Thursday, August 23, 2007

music and rust

“At least you made it sound like music,” I commented. My friend smiled. The French horn swelled like pus, and then receded, sucking back in every note as if it were a shy child. Only the piano accompanied the soprano onstage.

“The pianist's rhythm is wrong. That's not how I wrote it,” my friend said. He had arranged all the songs for this book and made them sound like they weren't disjointed Lego blocks. When he was commissioned to do this, all he had received were crudely transcribed melodies. He fixed the harmony, added accompaniment, and straightened up the rhythms. The final products sounded elegantly polished. There were parts for flute, piano, French horn, and a choir. He was not allowed to touch the words though, which grated against the glistening music. It was like having rust in your milk.

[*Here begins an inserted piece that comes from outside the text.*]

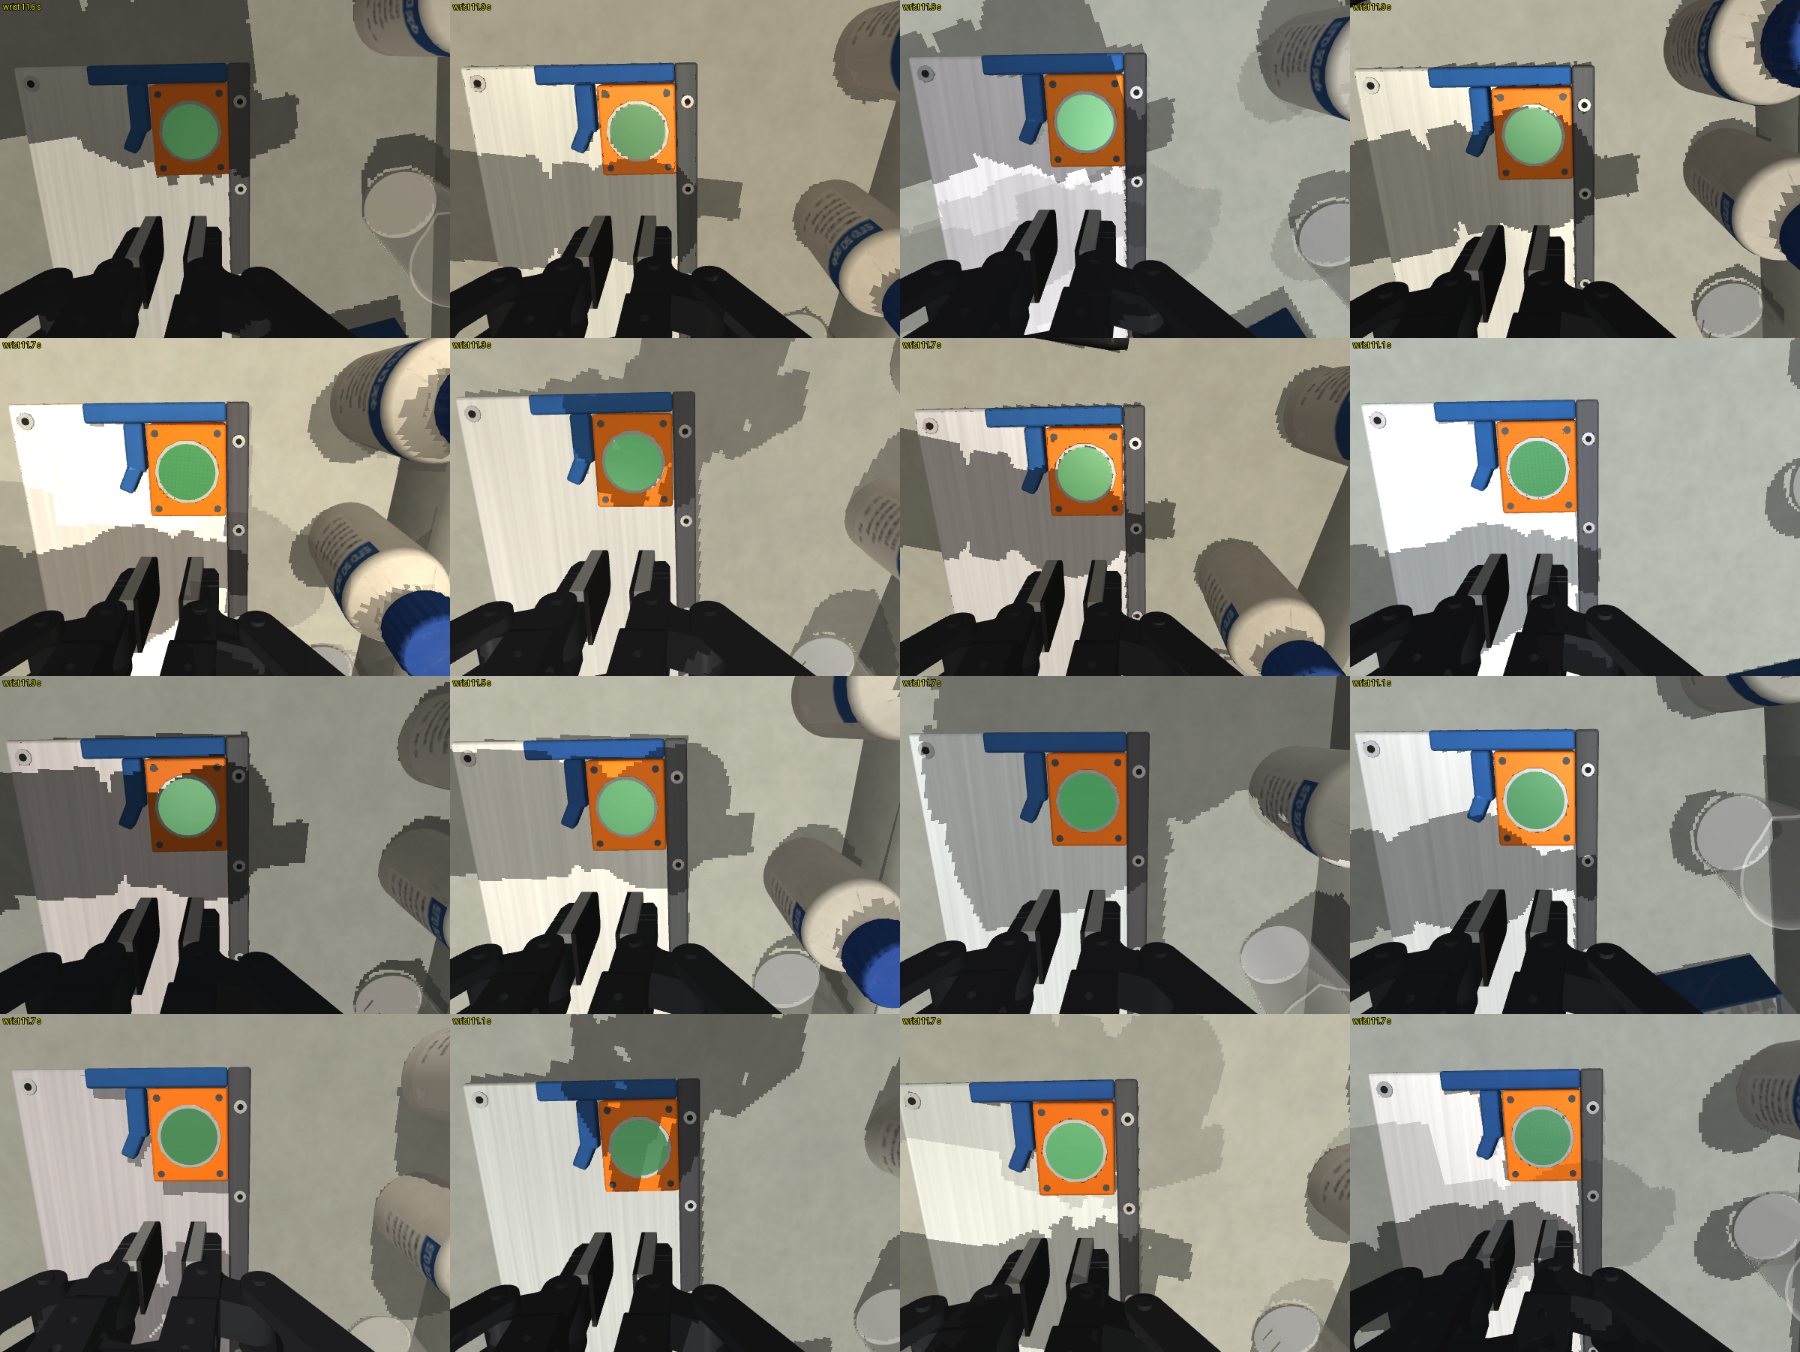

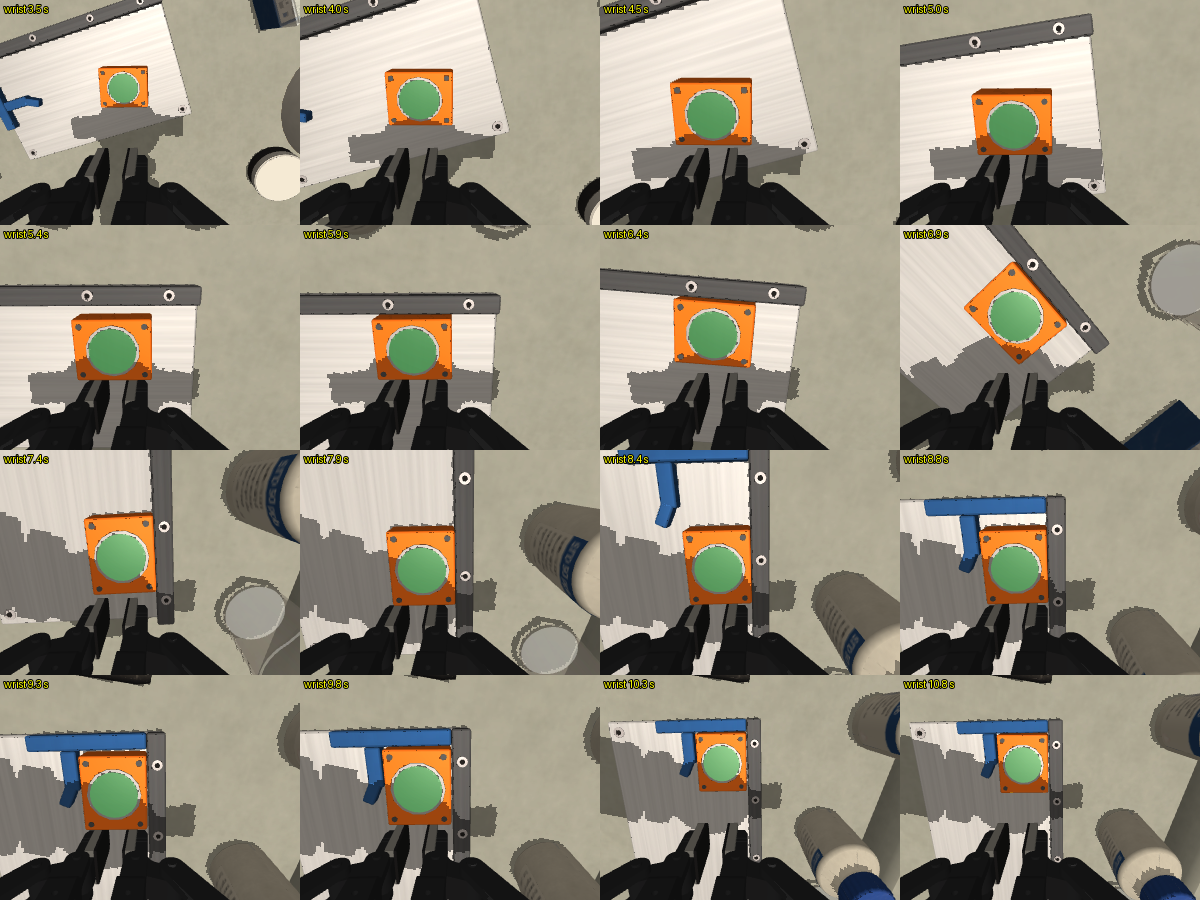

“Pretty didactic, no?” my friend murmured. His talent, apparently, goes beyond music, he can also make the most understated understatements. “I'm thinking of writing new lyrics for one of the melodies,” he added. He could probably present it to the 86-year-old composer/lyricist who, after having met him for the first time that afternoon (they had only communicated through email prior to that event), said that she would have more work for him. She has more songs that need to be arranged. She needs all the help she could get, no doubt about that.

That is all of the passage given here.